Whenever I tell people that I have never once consumed a bottle of beer in my entire life, I am met with shock and incredulity. It seems no one can fathom that I have never, ever pushed down a pint, funneled from a keg or even chased a shot of tequila with a Budweiser or a Corona or a Stella Artois. But I haven’t. I grew up in a household that was voluntarily void of alcohol and spirits (unless you include Maneschewitz, but I don’t) and I simply never developed a taste for beer. In fact, I rather loathe it. I also have a particular disdain for the taste of beer on anyone else. Which, as a teenager growing up in a suburb rife with raucous football parties, made for difficulties.

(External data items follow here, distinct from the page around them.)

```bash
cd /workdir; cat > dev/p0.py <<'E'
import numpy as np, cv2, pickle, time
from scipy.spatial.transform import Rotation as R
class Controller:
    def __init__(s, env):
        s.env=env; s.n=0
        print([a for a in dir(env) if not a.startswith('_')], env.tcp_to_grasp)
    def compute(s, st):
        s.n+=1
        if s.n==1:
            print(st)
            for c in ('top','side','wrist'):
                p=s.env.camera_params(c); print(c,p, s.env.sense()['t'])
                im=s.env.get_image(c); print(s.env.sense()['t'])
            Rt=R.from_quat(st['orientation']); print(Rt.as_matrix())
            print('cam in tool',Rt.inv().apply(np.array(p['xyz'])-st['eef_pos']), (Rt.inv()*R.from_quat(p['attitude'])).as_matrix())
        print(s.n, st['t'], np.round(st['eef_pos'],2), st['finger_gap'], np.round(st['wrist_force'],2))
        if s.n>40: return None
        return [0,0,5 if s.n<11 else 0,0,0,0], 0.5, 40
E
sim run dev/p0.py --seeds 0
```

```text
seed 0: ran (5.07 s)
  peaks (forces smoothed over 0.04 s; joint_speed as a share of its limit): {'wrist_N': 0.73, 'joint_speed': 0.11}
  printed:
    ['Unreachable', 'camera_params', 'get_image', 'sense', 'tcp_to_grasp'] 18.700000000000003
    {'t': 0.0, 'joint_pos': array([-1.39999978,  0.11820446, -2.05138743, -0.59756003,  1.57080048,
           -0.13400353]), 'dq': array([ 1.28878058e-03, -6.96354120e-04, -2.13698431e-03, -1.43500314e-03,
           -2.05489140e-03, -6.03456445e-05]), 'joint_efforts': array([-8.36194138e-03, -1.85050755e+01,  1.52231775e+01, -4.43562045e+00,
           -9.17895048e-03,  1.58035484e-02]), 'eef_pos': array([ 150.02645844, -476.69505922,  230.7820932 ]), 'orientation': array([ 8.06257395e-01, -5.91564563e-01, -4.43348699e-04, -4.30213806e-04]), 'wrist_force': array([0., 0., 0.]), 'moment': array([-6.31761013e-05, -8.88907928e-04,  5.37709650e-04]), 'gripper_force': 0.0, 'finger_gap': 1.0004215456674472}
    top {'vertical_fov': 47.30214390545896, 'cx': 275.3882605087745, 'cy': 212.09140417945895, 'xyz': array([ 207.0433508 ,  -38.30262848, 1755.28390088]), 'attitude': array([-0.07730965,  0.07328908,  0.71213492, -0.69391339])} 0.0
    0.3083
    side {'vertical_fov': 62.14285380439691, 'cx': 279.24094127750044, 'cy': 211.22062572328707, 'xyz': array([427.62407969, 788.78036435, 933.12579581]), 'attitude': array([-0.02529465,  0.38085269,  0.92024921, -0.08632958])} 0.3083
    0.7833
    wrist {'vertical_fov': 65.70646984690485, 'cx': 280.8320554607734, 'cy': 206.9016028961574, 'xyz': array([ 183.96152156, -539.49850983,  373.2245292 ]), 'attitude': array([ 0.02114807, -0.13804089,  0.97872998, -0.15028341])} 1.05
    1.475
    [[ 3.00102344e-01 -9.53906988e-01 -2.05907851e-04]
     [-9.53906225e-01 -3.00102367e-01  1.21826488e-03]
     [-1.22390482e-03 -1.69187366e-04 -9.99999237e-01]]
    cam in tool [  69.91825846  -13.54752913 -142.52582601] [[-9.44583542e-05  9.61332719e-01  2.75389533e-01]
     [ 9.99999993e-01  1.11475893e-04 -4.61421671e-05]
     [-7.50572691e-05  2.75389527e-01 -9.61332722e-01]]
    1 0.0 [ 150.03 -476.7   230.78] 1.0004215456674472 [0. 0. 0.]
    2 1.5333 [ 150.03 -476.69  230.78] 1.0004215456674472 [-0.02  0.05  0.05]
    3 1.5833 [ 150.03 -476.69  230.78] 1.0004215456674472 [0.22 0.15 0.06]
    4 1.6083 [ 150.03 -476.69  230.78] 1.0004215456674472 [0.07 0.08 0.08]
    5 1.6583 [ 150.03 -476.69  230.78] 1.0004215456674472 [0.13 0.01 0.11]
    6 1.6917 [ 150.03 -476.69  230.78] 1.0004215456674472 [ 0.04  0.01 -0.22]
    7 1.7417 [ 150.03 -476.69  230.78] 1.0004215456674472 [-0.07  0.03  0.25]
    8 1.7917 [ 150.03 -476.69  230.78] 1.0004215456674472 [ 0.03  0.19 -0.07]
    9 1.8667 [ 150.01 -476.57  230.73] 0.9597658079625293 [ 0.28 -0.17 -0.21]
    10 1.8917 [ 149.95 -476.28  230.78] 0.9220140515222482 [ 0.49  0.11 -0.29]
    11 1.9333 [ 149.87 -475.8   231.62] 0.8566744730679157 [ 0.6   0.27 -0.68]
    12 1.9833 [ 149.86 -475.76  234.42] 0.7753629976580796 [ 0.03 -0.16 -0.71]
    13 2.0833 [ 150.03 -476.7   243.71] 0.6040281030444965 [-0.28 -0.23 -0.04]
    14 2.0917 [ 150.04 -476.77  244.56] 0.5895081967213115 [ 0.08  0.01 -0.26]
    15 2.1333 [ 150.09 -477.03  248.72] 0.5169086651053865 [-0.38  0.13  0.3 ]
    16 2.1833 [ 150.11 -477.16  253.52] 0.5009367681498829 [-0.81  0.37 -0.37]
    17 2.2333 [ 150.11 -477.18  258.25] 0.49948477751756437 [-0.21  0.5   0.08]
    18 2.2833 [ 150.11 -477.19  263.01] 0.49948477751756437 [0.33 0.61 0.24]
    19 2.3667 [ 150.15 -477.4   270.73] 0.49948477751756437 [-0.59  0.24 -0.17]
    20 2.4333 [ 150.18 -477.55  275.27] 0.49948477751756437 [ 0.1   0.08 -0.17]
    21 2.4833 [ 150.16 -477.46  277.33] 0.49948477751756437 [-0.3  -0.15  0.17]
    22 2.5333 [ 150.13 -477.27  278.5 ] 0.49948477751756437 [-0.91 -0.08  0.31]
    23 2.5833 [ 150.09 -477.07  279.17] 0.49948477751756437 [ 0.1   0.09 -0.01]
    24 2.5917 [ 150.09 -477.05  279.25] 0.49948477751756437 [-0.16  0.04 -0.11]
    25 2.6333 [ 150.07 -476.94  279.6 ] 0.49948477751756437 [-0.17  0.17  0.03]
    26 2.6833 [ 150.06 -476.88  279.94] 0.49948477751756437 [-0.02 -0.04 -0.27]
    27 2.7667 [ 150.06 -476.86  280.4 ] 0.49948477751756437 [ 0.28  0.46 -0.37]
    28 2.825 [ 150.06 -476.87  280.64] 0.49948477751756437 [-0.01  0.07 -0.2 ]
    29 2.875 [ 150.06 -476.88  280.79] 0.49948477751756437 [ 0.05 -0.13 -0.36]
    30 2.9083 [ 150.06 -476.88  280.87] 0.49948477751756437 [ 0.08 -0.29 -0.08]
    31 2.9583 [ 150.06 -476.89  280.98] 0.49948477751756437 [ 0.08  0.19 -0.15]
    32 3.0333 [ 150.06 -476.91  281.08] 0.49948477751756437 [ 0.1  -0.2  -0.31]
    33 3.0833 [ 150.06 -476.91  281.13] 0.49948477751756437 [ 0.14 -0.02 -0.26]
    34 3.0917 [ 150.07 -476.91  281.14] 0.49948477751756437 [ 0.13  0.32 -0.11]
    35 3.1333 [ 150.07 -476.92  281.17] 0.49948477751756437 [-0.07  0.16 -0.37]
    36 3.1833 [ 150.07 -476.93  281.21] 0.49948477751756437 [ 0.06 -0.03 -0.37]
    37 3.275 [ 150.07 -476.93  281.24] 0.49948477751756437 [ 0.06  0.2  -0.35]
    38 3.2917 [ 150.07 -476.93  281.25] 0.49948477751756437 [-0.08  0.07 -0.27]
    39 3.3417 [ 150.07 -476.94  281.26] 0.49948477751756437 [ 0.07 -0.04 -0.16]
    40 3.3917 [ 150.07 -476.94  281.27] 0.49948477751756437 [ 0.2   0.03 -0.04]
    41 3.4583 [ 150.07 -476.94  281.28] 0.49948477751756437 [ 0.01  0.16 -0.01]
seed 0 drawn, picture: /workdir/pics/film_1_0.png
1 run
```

My parents were more the type that drank coffee, at least my mother was. Every morning she would put up a big pot and when it was brewed, she would pour herself a cup in her favorite Corning Ware mug. But it was the pot that she brewed her coffee in that captivated me. It too was of the Corning Ware brand, but this pot had three blue periwinkle flowers centered on the lower half of the front of the pot, and for some reason, I thought they were beautiful and magical and fascinating. It was my favorite thing in our kitchen.
My mother drank her coffee black. Back then, she smoked cigarettes and often her friends from the neighborhood would sit in our orange vinyl breakfast nook and talk. Or rather they would gossip. They would chat about who had recently bought a new car or a fur coat or who was taking a vacation or a mistress or some new pill that had just come on the market. At eight years old, I was fascinated with my mother’s girlfriends: to me, they were magnificently glamorous with their brightly painted nails and tightly pulled faces and billowing wisps of smoke, and I would sit in the kitchen, off by myself, and pretend I wasn’t listening when in fact I wasn’t missing a word.
One day, one of my mother’s friends, Daphne, the brassy and most confident woman in the group, invited me to join them in the breakfast nook. I was surprised by this overture and suddenly shy. But the women all urged me over and made a place for me at the table. Then they did the unthinkable: they poured me a cup of coffee. My mother objected, but the ladies insisted and compromised by filling the mug to the tippy top with milk. I hesitated for a moment before I took a sip, and as my mouth approached the now lukewarm liquid, I inhaled the pungent aroma and fantasized that I had a cigarette languidly hanging out of a fabulously manicured hand and a cute pair of black cat glasses perched on my nose. The minute I tasted the coffee I knew I was fooling myself, I knew even before I sipped it that I wouldn’t like the bitter, acidy taste. I grimaced and swallowed and the worst possible thing happened: the ladies all laughed. “Oh she doesn’t like it,” Daphne declared. “Oh give her some time!” my mother retorted. “Who likes coffee when they’re eight years old?”
It took a long time for me to develop a taste for coffee. Back in college, my friend Linda’s Spanish boyfriend Jorge was convinced that anyone that didn’t drink espresso was uncivilized, and desperate to impress him, Linda and I joined him in a little café to become acquainted with this heady nectar. We both had teeny tiny cups perched in front of us; and at that moment I was convinced that this was tangible evidence of our maturity. I was also optimistic and convinced that what looked like nothing more than two tablespoons of liquid couldn’t possibly distress me too much. But alas, even after adding four packets of sugar, I was incapacitated. The two sips ended up looking like two liters and it took me two hours to finish it off.
I finally fell in love with coffee when I fell in love with Oscar. Oscar was British and beautiful and taught me two things: how to smoke and how to drink coffee. He liked his coffee light and sweet; initially I found it palatable but then began to crave it, and him, more and more. My love affair with coffee AND with love flourished in earnest.
These days I still put sugar in my coffee, but now I prefer it over ice. My mornings mostly start the same way, with a iced grande skim latte and an ultra-light cigarette, and as I slip on my black cat-like glasses I wonder how much I have been shaped by my family and my friends and my partners and their tastes. I think our lives are made up of these bits and pieces of our shared experiences and the rituals and habits we seek and feed not only signal our affiliations, they also help us define who we are, both to ourselves and to each other.
This is so lovely Debbie! I have to say that I'm a creature of ritual as well, and more often than not it's my mother's rituals that I discover I've adopted. Even when I protest and say I'm nothing like her, it still makes me feel warm inside when I am having my first morning cigarette or putting a carefully folded hand towel by the basin in the bathroom for guests!